Sometimes it can be hard to get four-to-eight people together in the same room at the same time for a Cube draft. Sometimes your buddy you drove to the PTQ with was inconsiderate enough to Top 8 while you and your other friend met round four in the 1-2 bracket, and now you’ve got a few hours to kill. Sometimes you just wanna play some Magic real quick but don’t have an entire draft pod worth of people on hand. Sometimes you just don’t have many friends.
But don’t fret! There is a bunch of fun ways to draft one on one, and today we are going to look at one of the more interesting ones I’ve come across called "Grid Draft." While I am not sure of its exact origins (and feel free to leave a nasty comment about how you invented it and never get any credit for your brilliant design in the comments), I’m sure it is a very fun and fresh way to draft your Cube.
Grid Draft is a shotgun wedding between the most commonly played two-player Draft format, Winston Draft, and the exceedingly skill-intensive, interesting, and antiquated Rochester Draft format.
To start, you are going to need to shuffle your Cube up nice and good and then pick nine random cards out and put them face up on the table in a 3×3 grid.
Select someone to go first, and then that player may take any row or column that he or she desires. Let’s say that Player 1 selects Sorrow’s Path, Wood Elemental, and One With Nothing. Then Player 2 may select any row or column of his or her choice—for example, let’s say Player 2 takes Burrowing and Tibalt.

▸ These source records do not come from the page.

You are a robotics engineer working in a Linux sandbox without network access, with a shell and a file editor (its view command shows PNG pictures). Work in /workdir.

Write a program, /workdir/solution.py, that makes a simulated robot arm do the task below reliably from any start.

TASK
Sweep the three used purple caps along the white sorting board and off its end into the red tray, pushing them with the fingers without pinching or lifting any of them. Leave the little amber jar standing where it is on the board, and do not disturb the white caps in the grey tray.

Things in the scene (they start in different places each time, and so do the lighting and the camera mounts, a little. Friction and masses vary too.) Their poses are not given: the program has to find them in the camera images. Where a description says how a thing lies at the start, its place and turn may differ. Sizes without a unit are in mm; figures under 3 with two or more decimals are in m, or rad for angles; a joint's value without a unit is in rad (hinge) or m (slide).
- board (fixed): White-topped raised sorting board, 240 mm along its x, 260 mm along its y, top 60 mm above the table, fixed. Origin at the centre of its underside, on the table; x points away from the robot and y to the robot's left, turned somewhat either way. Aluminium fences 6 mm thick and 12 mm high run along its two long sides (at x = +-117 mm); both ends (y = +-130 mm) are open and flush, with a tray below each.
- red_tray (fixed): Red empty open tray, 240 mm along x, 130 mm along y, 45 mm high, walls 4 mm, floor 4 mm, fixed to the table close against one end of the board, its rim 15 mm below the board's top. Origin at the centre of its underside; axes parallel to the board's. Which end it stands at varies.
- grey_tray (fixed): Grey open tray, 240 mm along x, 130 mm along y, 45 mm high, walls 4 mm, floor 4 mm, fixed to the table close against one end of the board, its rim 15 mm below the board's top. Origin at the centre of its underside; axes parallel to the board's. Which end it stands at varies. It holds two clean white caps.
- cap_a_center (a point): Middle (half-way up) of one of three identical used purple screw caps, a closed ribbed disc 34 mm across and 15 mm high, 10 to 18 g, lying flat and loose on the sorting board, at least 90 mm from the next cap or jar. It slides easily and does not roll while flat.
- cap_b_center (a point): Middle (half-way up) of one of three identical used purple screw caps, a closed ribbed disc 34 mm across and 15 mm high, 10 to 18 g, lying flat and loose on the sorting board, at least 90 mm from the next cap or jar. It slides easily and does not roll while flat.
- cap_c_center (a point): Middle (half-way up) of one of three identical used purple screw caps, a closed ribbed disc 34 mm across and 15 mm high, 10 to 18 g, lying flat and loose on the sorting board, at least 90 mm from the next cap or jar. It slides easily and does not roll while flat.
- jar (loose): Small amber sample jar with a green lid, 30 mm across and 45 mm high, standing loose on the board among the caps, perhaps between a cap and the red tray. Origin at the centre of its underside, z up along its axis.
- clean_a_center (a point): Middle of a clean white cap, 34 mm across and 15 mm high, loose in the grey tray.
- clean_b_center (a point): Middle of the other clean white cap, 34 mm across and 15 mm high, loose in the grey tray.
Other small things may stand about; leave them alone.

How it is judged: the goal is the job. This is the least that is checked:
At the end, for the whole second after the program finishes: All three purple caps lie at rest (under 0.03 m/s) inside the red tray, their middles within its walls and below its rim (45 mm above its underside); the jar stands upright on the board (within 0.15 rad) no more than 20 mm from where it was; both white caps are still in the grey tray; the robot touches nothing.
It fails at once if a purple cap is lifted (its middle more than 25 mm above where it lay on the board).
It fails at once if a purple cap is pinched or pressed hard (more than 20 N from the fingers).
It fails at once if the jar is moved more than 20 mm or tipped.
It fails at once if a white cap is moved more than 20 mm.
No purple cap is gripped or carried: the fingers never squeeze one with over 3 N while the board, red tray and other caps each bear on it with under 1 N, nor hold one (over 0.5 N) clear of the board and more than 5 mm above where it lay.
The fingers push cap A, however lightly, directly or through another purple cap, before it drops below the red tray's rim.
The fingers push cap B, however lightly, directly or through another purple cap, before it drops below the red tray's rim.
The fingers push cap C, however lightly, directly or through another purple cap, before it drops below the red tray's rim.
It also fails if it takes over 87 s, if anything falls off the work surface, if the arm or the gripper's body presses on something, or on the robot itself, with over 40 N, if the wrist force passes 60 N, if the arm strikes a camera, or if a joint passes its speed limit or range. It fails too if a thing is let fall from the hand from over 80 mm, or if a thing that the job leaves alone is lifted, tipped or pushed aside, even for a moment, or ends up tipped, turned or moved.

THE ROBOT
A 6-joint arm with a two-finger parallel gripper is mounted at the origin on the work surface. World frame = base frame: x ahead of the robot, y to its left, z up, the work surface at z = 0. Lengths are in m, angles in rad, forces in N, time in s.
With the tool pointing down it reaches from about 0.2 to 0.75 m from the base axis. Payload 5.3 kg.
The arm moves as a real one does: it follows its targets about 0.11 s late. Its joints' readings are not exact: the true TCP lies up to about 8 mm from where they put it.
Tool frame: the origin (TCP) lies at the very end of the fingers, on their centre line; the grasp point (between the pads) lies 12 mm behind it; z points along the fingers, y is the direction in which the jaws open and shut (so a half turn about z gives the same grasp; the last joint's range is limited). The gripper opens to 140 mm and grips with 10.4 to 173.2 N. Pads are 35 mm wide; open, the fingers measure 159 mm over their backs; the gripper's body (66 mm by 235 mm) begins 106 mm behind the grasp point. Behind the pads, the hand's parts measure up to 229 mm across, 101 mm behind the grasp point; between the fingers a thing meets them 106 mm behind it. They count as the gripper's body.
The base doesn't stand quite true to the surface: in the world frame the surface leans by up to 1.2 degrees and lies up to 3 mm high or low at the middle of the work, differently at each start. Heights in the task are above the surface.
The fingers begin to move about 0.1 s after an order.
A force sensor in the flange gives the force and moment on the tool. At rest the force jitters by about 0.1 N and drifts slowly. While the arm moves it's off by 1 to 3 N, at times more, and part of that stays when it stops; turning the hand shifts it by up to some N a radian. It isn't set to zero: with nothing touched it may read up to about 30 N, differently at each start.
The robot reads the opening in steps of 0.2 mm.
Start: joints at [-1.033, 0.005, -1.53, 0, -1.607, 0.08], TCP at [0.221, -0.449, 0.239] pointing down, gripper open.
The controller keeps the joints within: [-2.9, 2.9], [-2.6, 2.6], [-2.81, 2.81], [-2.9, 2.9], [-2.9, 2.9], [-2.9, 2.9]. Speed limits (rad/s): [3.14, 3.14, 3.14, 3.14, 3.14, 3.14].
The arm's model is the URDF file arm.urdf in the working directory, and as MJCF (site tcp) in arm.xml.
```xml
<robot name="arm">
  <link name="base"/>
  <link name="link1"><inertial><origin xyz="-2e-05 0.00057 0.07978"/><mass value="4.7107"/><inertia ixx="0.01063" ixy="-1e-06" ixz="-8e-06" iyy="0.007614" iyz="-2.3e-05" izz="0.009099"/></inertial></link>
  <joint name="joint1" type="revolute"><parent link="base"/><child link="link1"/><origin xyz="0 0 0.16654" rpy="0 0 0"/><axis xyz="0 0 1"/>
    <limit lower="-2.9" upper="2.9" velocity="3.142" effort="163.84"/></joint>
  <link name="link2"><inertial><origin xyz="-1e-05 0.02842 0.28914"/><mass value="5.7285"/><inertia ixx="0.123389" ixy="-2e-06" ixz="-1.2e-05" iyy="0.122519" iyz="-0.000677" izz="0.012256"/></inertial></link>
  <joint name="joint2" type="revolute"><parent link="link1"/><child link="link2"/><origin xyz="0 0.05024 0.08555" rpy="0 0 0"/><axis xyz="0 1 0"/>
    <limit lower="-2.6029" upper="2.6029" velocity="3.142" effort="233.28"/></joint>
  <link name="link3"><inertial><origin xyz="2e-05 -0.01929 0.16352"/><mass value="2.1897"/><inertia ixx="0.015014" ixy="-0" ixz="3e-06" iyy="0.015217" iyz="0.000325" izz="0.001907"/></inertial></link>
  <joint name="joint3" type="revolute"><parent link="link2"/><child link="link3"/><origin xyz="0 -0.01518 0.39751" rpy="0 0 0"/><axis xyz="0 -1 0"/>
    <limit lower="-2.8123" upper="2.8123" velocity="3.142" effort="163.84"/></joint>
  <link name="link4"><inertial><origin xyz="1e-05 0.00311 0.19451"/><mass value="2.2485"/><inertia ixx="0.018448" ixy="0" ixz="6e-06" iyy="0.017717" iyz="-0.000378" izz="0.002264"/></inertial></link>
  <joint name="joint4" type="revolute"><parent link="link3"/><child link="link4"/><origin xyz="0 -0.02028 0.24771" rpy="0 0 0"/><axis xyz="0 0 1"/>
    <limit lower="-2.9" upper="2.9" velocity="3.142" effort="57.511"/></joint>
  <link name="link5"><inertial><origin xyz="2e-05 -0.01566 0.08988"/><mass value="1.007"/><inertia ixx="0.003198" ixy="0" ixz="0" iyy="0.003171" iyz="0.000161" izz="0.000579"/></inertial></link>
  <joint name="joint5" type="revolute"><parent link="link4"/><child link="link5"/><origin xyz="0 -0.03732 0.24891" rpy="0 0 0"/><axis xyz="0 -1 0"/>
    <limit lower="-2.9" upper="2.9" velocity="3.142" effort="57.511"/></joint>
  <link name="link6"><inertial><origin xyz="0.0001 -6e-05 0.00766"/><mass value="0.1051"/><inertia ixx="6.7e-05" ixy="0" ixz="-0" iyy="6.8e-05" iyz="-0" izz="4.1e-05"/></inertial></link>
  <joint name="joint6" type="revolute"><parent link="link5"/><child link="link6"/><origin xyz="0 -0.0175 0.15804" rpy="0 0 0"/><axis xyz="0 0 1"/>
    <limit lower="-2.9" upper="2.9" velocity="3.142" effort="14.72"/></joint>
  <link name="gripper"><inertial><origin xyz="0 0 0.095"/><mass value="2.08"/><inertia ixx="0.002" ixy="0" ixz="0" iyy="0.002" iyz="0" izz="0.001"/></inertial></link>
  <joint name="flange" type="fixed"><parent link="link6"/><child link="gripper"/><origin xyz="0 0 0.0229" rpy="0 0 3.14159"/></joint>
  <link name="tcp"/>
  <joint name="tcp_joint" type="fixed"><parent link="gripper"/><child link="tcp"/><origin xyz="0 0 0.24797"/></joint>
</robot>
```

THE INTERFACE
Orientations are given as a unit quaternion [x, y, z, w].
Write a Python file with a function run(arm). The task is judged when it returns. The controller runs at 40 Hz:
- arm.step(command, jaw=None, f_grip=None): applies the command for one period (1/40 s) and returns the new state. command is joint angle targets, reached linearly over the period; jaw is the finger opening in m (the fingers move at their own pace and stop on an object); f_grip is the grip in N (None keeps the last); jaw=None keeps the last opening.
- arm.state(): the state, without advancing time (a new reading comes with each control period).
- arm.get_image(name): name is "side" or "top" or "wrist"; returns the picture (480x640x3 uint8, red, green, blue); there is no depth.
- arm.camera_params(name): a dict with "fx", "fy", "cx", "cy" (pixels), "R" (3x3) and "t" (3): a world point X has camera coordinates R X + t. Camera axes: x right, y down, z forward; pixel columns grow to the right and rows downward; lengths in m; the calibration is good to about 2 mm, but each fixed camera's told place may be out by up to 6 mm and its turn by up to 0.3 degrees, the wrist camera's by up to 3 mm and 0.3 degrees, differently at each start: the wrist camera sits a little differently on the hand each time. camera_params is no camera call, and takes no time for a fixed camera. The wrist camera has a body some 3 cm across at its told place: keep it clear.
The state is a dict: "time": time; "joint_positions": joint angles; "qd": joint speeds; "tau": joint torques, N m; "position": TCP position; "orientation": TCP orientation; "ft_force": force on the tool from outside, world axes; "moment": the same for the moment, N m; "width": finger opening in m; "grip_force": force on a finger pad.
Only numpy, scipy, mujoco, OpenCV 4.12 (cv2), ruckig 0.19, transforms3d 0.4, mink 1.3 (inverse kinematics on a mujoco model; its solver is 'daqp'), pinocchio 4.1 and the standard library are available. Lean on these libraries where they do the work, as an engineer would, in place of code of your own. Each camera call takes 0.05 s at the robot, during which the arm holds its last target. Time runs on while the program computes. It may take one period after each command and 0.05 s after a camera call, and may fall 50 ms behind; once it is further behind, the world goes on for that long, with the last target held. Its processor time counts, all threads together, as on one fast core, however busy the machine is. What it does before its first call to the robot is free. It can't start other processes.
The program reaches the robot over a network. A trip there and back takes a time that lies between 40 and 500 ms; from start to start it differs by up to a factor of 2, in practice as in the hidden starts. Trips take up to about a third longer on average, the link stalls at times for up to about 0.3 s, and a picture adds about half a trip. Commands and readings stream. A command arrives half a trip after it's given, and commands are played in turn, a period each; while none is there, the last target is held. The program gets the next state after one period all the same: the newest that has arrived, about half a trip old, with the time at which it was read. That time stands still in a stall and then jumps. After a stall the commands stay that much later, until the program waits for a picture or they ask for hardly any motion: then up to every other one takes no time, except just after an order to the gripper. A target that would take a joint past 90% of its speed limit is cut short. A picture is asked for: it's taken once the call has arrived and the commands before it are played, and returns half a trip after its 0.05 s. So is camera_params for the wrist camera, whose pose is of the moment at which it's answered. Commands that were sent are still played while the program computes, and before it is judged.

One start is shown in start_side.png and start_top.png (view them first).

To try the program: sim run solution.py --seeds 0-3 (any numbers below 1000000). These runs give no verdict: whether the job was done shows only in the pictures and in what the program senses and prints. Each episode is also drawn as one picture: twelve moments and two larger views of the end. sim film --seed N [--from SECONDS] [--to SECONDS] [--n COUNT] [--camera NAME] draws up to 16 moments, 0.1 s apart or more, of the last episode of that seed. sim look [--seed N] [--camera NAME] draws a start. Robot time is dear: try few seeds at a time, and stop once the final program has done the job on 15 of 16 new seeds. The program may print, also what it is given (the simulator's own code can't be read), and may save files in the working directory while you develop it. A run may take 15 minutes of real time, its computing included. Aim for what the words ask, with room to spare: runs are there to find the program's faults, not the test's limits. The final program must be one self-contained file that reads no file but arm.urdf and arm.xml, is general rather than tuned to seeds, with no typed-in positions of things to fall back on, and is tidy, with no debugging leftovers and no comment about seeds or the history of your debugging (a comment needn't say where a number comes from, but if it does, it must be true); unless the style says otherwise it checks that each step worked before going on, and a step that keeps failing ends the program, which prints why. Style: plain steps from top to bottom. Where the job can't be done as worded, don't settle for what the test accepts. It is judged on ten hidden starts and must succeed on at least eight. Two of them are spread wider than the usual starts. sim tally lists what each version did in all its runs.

Once each player has picked their row or column, the rest of the cards are discarded, and you move to the next pack.
Repeat seventeen more times, then build your decks and play!
Grid Draft is very enjoyable because it is more skill intensive than Winston Draft, and it is also fun because you can cater your deck to try to match up well against your opponent. You see enough cards where you can for the most part draft an archetype you want, and while the decks won’t be as cohesive as they would be in a six- or eight-player draft, they are close.
Of course, the easiest way to get a feel for the format is to see it in action, and recently my buddy Dan Jessup and I sat down for an exciting and fairly representative Grid draft. My picks will be marked in blue, while Dan’s will be marked in red.
We used my Cube, which is designed very much with synergy and archetypes in mind. Typically, my Cube works much better in larger drafts of six or eight people, which allow you to see enough cards to really construct the deck you want, but it Grid drafts much better than it Winston drafts.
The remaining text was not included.